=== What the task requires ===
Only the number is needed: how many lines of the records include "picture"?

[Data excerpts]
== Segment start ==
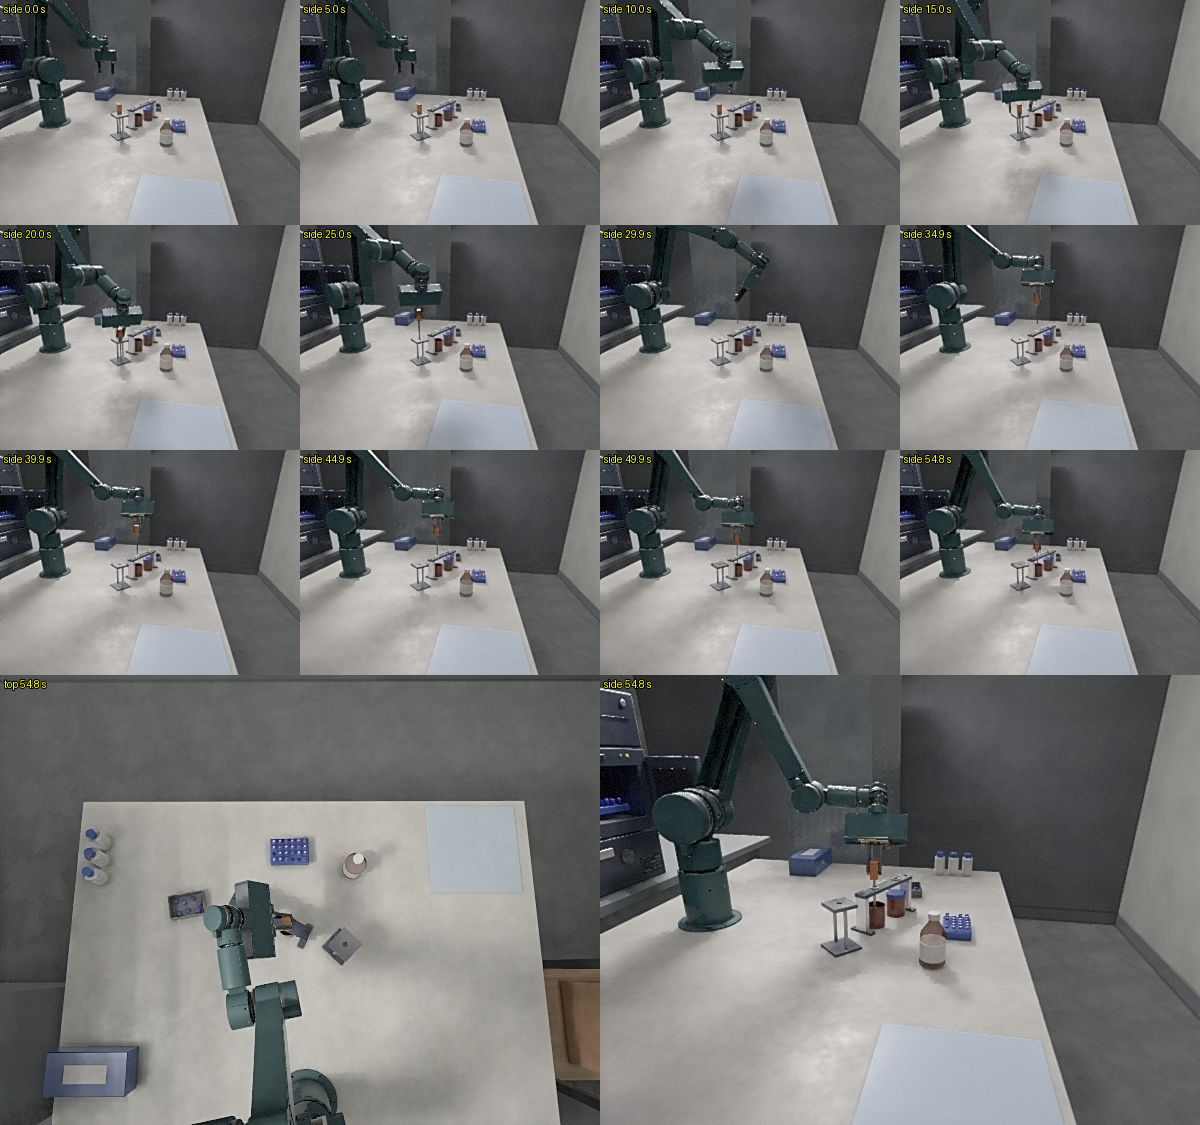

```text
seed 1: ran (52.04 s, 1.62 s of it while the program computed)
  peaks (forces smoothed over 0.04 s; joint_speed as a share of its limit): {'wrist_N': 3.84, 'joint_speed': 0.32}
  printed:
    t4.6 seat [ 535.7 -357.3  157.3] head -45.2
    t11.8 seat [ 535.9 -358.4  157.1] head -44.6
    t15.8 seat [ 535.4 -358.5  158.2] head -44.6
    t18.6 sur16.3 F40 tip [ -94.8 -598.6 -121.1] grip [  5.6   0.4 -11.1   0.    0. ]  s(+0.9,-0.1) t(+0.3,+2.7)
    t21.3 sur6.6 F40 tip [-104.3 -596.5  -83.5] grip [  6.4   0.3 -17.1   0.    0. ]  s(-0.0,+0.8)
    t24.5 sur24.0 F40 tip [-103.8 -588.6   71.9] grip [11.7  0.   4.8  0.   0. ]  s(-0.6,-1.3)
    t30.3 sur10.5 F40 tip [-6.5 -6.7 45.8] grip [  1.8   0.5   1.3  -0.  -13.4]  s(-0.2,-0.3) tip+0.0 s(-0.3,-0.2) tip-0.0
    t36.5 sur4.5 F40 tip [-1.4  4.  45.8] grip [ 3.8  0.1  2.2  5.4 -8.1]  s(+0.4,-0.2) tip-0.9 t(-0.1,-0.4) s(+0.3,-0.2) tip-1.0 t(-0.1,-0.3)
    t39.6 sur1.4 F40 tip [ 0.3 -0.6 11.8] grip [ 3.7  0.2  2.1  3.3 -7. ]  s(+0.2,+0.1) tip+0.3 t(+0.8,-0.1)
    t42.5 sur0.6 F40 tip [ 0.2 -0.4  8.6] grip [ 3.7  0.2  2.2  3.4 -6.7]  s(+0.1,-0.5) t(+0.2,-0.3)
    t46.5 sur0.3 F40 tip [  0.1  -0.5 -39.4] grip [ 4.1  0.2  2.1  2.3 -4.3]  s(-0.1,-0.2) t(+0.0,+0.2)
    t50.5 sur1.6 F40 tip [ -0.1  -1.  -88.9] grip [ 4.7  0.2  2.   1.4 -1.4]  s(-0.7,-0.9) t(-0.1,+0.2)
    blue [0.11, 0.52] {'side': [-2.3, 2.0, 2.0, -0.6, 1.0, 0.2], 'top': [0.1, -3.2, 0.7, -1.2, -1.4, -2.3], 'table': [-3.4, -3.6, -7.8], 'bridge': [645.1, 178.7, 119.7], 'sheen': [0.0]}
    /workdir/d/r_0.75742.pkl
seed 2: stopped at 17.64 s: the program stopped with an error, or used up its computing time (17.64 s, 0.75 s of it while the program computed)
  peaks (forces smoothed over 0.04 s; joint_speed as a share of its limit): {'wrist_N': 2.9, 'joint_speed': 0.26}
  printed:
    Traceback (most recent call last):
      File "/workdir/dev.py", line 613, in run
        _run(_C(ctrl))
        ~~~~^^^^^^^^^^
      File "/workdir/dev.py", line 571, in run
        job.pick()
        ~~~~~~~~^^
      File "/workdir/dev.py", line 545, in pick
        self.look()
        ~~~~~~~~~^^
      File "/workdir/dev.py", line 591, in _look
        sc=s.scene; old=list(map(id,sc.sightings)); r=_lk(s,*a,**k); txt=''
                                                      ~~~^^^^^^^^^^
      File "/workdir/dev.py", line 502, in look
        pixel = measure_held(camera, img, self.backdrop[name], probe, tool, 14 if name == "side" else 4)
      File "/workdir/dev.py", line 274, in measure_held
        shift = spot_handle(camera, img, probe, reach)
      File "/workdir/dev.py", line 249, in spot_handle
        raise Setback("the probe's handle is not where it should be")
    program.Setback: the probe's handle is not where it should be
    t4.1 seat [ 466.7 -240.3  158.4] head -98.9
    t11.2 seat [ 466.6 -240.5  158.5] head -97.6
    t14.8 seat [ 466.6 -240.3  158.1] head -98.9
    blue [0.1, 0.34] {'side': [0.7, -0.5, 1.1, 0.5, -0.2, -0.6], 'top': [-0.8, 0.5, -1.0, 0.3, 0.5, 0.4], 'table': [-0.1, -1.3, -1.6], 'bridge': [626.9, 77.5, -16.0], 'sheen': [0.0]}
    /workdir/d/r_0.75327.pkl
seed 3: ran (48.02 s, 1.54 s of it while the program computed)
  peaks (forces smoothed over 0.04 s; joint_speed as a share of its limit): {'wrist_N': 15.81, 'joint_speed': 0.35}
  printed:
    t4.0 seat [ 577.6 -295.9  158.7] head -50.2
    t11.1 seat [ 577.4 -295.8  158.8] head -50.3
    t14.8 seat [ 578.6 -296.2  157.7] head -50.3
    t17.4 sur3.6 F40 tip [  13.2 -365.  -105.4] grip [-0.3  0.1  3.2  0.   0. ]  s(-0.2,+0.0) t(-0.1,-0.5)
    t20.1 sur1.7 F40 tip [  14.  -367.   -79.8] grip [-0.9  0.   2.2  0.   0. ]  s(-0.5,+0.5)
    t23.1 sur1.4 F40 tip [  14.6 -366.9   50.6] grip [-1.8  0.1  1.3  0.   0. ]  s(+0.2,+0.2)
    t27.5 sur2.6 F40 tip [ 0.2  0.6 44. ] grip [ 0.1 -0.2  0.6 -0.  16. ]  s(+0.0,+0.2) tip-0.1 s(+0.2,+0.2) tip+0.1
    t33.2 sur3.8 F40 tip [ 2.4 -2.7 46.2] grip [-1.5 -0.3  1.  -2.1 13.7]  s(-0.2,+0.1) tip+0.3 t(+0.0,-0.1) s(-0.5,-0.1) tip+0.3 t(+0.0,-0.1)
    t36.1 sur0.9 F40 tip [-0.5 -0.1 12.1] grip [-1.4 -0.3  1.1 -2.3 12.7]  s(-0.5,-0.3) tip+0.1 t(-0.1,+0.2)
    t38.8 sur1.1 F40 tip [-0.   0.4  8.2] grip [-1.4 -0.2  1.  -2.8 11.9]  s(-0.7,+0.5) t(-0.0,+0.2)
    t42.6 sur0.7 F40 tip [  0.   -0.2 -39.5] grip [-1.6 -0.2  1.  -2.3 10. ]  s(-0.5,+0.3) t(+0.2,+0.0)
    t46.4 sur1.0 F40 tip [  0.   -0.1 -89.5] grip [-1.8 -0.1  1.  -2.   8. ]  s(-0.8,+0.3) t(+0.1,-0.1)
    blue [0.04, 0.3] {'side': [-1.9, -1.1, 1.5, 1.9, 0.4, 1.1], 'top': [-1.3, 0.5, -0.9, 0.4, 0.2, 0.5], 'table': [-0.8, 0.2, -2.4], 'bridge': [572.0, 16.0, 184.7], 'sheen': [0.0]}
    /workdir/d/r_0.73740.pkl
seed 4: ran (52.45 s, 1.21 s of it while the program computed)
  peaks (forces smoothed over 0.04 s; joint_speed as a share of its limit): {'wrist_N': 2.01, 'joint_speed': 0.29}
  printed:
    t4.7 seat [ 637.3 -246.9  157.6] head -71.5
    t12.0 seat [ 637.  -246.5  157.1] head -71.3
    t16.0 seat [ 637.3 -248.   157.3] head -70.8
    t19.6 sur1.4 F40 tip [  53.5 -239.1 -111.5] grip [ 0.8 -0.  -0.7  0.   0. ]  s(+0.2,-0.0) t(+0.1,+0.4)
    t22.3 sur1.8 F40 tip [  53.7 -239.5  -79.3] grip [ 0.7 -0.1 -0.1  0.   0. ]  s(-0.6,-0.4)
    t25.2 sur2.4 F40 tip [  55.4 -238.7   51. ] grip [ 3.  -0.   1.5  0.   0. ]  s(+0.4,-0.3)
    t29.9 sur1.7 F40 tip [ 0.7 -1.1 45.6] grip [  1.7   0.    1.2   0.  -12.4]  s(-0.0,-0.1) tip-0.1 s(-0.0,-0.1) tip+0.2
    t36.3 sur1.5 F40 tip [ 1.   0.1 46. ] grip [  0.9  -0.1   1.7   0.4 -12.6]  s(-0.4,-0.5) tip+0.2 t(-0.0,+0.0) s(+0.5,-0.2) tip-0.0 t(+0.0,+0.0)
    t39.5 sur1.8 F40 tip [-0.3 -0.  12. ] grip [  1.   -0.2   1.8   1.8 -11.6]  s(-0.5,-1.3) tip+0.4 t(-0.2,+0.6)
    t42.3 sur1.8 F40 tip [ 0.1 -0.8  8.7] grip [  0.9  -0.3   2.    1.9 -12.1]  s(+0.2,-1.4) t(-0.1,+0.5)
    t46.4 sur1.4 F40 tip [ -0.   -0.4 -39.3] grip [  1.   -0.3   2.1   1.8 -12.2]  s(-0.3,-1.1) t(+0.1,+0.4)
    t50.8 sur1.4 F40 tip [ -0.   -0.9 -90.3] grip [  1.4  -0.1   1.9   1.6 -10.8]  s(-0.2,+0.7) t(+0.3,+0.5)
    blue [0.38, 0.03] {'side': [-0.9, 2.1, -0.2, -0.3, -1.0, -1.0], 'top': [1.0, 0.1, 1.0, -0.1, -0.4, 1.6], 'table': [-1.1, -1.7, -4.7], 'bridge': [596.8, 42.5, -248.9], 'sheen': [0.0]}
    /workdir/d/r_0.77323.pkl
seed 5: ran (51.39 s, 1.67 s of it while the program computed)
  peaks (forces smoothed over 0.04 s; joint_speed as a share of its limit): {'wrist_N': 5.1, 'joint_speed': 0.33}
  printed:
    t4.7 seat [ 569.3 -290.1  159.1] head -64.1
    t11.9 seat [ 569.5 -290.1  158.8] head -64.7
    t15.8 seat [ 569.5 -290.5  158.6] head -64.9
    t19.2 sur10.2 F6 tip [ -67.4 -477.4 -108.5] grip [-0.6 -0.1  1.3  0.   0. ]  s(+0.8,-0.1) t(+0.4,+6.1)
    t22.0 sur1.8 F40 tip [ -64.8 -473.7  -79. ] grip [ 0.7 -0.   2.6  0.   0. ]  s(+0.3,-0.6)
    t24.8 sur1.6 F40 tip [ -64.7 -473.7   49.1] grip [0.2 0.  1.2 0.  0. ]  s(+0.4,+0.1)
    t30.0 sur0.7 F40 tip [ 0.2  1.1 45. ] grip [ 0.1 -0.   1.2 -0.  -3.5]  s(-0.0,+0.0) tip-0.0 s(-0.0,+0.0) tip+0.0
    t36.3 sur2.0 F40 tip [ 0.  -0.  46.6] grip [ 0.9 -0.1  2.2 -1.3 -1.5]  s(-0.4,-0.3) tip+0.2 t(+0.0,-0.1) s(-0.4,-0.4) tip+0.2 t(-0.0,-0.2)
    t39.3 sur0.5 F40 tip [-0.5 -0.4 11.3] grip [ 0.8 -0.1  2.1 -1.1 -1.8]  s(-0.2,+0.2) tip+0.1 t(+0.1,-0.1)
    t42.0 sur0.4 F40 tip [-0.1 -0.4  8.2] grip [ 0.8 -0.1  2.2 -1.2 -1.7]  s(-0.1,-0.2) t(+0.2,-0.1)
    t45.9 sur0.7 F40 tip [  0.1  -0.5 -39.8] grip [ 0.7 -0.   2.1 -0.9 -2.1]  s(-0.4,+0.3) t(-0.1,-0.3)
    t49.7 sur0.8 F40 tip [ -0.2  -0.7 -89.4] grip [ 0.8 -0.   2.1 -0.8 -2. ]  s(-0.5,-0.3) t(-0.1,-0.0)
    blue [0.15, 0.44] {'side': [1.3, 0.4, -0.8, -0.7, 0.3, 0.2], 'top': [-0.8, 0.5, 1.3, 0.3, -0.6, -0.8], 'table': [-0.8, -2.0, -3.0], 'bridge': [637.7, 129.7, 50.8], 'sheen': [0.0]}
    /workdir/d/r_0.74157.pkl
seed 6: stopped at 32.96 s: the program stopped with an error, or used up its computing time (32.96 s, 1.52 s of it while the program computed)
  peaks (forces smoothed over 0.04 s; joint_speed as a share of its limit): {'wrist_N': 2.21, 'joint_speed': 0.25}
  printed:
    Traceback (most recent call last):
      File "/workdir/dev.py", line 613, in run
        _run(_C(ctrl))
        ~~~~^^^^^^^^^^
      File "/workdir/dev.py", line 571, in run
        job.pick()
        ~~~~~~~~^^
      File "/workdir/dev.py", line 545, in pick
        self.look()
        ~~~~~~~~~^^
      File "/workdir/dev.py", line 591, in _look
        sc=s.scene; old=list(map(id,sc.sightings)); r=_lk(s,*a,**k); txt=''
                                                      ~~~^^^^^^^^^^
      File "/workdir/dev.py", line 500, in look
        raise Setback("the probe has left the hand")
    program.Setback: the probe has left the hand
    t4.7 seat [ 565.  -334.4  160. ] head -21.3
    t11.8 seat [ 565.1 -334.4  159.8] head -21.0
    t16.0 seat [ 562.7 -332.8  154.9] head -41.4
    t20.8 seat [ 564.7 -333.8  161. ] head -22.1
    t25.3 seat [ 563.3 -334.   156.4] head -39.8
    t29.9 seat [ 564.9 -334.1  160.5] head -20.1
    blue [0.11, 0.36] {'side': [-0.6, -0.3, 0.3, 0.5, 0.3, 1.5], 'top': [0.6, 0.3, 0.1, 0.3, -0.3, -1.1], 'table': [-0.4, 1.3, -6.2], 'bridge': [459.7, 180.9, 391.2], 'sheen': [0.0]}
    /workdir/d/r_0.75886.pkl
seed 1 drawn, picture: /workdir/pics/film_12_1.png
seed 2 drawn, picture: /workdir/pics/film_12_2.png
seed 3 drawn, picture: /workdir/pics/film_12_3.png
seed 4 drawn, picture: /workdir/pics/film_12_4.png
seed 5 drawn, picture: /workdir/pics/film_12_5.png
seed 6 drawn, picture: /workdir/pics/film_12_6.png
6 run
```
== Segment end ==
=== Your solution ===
6